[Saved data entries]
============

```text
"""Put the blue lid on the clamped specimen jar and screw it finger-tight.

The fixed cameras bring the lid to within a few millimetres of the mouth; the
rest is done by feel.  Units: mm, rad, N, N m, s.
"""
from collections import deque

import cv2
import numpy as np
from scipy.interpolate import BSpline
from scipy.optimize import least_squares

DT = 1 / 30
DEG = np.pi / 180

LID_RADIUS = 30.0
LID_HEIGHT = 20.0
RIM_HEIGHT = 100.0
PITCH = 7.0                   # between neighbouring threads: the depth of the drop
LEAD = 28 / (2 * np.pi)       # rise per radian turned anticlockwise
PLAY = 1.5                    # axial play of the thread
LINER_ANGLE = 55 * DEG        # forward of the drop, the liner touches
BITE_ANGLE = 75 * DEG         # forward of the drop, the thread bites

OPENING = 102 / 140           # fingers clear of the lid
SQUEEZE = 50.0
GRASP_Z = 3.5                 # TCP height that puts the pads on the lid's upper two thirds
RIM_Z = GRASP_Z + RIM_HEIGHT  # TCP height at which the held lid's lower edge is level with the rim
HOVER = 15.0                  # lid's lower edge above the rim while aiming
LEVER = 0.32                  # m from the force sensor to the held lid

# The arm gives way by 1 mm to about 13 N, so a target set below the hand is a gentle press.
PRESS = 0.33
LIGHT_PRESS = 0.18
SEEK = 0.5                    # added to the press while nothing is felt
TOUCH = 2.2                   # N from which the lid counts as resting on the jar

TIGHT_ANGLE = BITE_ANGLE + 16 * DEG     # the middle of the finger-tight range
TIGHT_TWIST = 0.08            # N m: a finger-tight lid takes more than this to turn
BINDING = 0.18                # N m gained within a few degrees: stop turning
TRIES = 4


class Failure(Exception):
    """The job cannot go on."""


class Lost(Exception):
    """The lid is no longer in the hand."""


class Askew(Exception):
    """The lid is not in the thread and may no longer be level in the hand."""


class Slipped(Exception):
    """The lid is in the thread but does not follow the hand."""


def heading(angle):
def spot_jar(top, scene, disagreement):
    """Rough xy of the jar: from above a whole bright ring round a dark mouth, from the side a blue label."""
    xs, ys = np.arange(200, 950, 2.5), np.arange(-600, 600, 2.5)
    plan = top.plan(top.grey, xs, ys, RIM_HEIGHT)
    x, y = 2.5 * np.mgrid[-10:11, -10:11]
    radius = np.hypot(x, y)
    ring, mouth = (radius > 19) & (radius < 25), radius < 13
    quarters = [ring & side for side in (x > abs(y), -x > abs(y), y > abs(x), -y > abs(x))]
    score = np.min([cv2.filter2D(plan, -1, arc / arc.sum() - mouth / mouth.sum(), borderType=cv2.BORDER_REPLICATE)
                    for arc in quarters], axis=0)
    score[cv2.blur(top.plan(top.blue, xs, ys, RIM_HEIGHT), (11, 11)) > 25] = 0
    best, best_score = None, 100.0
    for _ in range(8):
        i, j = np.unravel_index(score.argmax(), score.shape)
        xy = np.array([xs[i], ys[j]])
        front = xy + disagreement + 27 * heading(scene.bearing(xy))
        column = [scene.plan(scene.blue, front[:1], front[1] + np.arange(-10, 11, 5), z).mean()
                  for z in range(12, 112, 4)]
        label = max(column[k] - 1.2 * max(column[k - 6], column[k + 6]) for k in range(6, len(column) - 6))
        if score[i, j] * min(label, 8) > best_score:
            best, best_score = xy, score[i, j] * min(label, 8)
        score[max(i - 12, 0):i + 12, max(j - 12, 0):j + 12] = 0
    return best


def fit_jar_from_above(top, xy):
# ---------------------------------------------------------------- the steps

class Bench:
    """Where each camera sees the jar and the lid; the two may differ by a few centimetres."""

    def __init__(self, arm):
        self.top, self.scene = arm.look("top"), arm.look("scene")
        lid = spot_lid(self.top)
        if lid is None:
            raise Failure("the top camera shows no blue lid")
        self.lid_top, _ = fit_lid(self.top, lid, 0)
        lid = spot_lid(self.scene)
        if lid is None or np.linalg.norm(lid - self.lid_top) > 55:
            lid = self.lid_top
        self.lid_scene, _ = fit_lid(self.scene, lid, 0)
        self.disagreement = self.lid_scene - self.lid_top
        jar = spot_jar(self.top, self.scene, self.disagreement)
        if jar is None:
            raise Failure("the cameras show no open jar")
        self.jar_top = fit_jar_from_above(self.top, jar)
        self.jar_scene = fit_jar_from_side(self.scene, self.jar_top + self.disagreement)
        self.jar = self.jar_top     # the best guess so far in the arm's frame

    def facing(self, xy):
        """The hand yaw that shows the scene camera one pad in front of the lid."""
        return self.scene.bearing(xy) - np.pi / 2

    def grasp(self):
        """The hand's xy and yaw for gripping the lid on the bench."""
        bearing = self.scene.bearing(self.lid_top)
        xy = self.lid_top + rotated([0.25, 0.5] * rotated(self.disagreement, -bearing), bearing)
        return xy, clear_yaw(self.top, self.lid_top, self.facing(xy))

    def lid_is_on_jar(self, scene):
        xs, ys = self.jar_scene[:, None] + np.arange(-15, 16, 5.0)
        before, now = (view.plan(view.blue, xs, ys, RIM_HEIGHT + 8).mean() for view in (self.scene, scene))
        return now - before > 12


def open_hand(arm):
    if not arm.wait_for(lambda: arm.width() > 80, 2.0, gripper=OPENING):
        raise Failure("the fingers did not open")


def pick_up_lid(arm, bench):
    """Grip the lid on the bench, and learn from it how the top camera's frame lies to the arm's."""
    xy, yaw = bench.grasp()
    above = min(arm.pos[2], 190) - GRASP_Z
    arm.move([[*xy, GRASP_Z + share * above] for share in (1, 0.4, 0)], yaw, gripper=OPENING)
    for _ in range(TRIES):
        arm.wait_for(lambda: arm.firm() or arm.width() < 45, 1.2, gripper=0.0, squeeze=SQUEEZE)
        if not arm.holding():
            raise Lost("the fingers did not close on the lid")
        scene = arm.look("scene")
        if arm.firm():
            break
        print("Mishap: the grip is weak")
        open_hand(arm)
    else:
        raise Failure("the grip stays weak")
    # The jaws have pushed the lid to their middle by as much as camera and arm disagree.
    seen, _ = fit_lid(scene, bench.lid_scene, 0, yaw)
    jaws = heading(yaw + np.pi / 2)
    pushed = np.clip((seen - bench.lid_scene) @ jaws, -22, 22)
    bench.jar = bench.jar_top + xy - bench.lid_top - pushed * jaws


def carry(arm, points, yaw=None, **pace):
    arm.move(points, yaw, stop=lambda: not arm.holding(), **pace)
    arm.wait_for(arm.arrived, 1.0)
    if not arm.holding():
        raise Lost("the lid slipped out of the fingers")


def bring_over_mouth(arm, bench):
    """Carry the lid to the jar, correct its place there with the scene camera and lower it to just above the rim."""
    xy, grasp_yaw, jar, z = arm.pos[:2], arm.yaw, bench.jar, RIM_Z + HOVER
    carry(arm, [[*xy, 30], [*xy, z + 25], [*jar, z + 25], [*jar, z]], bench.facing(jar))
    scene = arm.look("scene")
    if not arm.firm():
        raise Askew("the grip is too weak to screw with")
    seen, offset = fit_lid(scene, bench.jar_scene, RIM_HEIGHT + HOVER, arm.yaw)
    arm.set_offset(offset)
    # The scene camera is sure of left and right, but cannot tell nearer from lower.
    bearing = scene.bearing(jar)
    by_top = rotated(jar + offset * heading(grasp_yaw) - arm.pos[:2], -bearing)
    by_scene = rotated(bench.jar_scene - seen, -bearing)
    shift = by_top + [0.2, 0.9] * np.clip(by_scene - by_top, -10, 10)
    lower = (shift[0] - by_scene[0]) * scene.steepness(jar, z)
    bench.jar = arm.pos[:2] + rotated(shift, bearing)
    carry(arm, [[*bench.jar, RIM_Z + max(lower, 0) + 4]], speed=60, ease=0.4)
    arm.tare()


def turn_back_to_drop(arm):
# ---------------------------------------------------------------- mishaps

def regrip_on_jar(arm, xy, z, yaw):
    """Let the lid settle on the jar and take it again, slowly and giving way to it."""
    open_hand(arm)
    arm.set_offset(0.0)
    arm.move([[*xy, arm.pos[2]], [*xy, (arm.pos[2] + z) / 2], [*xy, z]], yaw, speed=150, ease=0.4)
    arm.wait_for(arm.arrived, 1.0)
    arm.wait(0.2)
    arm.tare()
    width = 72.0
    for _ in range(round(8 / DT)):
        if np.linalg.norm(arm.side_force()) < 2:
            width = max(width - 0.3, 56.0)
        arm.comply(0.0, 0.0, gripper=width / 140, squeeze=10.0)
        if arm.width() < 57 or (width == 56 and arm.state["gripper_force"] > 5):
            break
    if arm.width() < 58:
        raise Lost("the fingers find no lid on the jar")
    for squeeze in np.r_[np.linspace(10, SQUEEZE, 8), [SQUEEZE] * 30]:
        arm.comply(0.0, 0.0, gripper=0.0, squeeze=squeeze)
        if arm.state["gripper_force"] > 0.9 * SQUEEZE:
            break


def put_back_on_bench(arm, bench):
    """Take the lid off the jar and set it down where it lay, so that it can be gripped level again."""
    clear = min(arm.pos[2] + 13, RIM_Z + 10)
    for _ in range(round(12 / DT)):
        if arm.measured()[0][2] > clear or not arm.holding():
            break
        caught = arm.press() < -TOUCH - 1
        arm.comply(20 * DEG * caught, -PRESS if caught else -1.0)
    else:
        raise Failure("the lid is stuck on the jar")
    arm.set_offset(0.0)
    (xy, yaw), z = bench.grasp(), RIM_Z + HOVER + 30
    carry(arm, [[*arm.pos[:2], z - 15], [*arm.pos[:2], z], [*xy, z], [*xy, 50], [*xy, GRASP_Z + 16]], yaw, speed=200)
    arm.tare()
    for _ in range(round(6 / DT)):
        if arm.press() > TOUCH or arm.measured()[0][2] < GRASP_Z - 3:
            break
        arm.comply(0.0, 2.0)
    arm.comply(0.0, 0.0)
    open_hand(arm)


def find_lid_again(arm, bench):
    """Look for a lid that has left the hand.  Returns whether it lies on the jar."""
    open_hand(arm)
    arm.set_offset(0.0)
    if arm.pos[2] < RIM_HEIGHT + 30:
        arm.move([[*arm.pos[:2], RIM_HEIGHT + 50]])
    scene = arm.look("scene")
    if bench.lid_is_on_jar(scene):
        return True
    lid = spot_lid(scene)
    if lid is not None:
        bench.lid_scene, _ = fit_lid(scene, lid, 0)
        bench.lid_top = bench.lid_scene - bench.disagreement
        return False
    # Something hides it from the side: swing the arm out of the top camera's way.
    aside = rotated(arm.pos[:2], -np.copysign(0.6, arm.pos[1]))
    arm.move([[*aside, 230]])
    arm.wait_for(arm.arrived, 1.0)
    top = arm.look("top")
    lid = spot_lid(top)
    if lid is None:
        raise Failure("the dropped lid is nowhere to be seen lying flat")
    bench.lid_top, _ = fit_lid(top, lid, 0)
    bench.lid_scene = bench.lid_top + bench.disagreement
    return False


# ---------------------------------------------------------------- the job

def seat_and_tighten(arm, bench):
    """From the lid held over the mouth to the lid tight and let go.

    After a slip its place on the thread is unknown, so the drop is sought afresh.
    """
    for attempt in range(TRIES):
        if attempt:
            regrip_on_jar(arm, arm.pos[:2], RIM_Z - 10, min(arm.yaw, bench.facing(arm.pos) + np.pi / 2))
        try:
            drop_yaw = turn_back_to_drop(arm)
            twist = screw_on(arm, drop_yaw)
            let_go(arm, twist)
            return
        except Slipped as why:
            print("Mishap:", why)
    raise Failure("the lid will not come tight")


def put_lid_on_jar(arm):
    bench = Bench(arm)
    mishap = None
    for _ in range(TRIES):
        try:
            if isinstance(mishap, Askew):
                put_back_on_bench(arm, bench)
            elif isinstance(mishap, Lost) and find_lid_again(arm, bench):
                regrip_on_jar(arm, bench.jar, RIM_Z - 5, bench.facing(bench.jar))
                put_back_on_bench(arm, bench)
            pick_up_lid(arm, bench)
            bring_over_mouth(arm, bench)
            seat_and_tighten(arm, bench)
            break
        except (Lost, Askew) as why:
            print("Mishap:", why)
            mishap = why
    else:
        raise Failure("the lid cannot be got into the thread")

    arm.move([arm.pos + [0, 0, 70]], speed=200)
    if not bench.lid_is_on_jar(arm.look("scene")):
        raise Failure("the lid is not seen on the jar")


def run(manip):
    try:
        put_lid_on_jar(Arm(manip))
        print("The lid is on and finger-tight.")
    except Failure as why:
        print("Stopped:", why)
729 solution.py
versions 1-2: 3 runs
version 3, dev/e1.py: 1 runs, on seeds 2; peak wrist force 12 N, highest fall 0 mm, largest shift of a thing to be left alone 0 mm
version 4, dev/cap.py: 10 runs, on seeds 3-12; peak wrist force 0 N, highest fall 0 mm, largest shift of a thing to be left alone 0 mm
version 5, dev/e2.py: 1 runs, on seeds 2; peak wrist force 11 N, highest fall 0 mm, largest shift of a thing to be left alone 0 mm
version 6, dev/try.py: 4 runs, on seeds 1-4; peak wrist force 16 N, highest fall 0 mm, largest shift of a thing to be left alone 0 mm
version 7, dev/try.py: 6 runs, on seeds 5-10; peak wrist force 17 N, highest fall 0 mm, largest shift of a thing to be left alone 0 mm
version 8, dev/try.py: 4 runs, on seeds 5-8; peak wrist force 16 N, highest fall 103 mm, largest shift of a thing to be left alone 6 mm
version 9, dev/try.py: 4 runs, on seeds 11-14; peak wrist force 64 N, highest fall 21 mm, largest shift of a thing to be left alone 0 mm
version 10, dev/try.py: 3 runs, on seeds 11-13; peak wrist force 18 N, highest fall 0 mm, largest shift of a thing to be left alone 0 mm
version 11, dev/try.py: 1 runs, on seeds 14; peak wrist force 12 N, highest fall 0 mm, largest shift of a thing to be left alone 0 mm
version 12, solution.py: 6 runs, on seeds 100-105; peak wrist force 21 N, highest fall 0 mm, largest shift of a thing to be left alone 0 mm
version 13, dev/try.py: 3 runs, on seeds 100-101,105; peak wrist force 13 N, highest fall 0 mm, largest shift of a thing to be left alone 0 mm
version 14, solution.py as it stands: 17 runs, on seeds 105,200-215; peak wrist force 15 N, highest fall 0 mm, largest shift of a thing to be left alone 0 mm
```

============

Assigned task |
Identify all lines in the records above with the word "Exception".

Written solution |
class Failure(Exception):
class Lost(Exception):
class Askew(Exception):
class Slipped(Exception):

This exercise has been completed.